I was at a meeting recently where the "icebreaker" question was, "What do you consider the biggest achievement in medicine?" My answer was general anesthesia. Today's "birthday boy" might be a close second.
Frederick Banting, a Canadian pharmacologist, orthopedist and field surgeon, was born on this day in 1891. He won the Nobel Prize for the co-discovery of insulin in 2023 with John Macleod, whose lab he worked in with his student, Charles Best. He was only 32 years old at the time of the award, and the youngest Nobel Laureate for Physiology/Medicine.
Banting was raised in a farmhouse in Essa, Ontario in "prosperous circumstances". His four older siblings were not close to him in age, and he felt isolated at home and school, where he was bullied. He was quiet, shy, devoted to farm work, couldn't spell, and resisted discipline at school. He wanted to drop out but his father convinced him to stay. After a teenage growth spurt he became active in football and baseball. Although he did well on his science matriculation exams, he failed English twice, finally passing in 1910.
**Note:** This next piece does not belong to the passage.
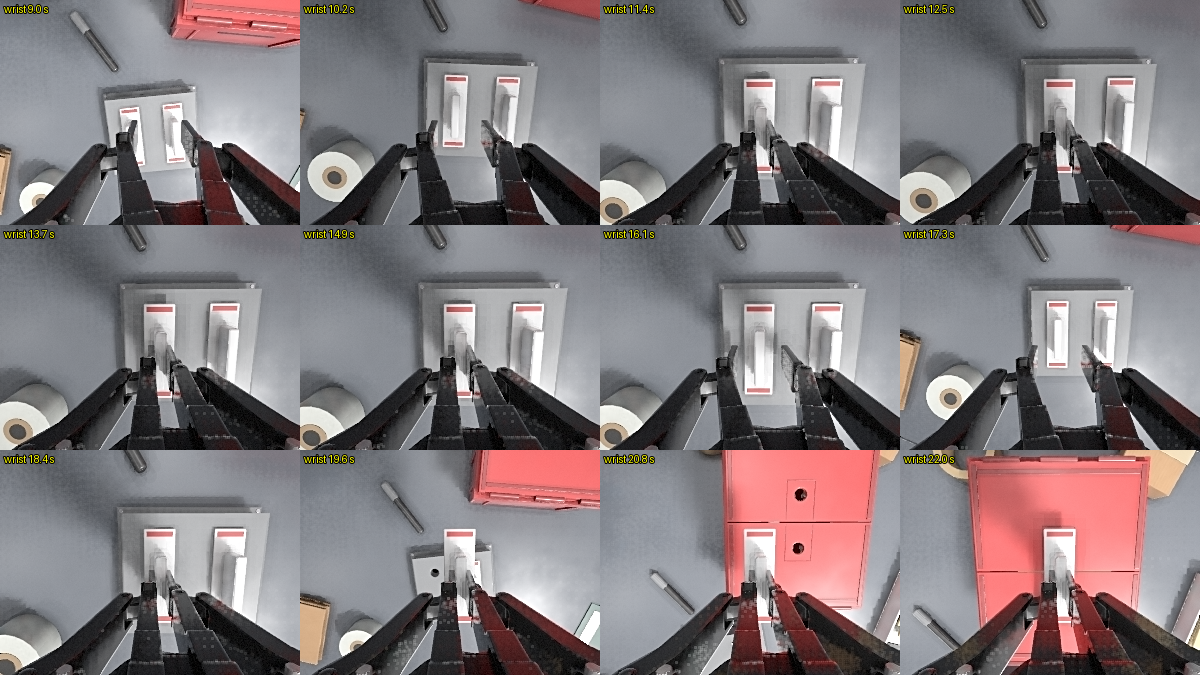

He failed his first year at Victoria College (of the University of Toronto) but repeated the year and decided to become a doctor. He played rugby and hunkered down at school, with better than average grades. During World War one in his third year of medical school, he joined the Royal Canadian Army Medical Corps and trained as an undergraduate house surgeon under orthopedist Clarence Starr. Starr later invited Banting to join him at Granville Hospital, then was deployed to France where he worked on the front lines until he was stuck by shrapnel and removed from duty.
He returned to Canada to finish his surgical and orthopedic training at the Hospital for Sick Children in Toronto. Unable to secure a staff position, he opened a practice in London, Ontario and he received his MD in 1922. He also taught part-time at the University of Western Ontario.
At this point, I was wondering how in the world an orthopedist got interested in insulin. His only known exposure to it was in medical school, where Frederick Madison Allen of the Rockefeller Institute gave a lecture recommending that diabetics be placed on starvation died to minimize their metabolism. Onward....
Banting was asked to give a lecture about the pancreas to a class at the University of Western Ontario. While reading the medical literature to prepare for the talk, he found an article by Sharpey-Schafer and colleagues proposing that diabetes resulted from a lack of a protein hormone secreted by the islets of Langerhans in the pancreas that they called "insulin". The hormone was thought to regulate sugar metabolism, and a deficiency of it led to increased sugar in the blood stream that was eliminated through the urine. The problem was extracting insulin from the cells of ground up pancreas because they were destroyed by an enzyme (trypsin) in the preparation process.
The next advancement came from Moses Barron in 1920. He published an article about tying off the pancreatic duct (which joins the pancreas to the common bile duct which then drains into the duodenum), which caused the pancreatic tissue to die with the exception of the Langerhans cells. Banting hypothesized that the procedure destroyed the cells secreting the trypsin but did not affect the Langerhans cells. (It was later proven that there was no proteolytic enzyme in pancreatic juice – right experiment, wrong reason.) Macleod provided the lab, and Banting, Best and biochemist James Collip began producing insulin by tying the pancreatic duct of living dogs.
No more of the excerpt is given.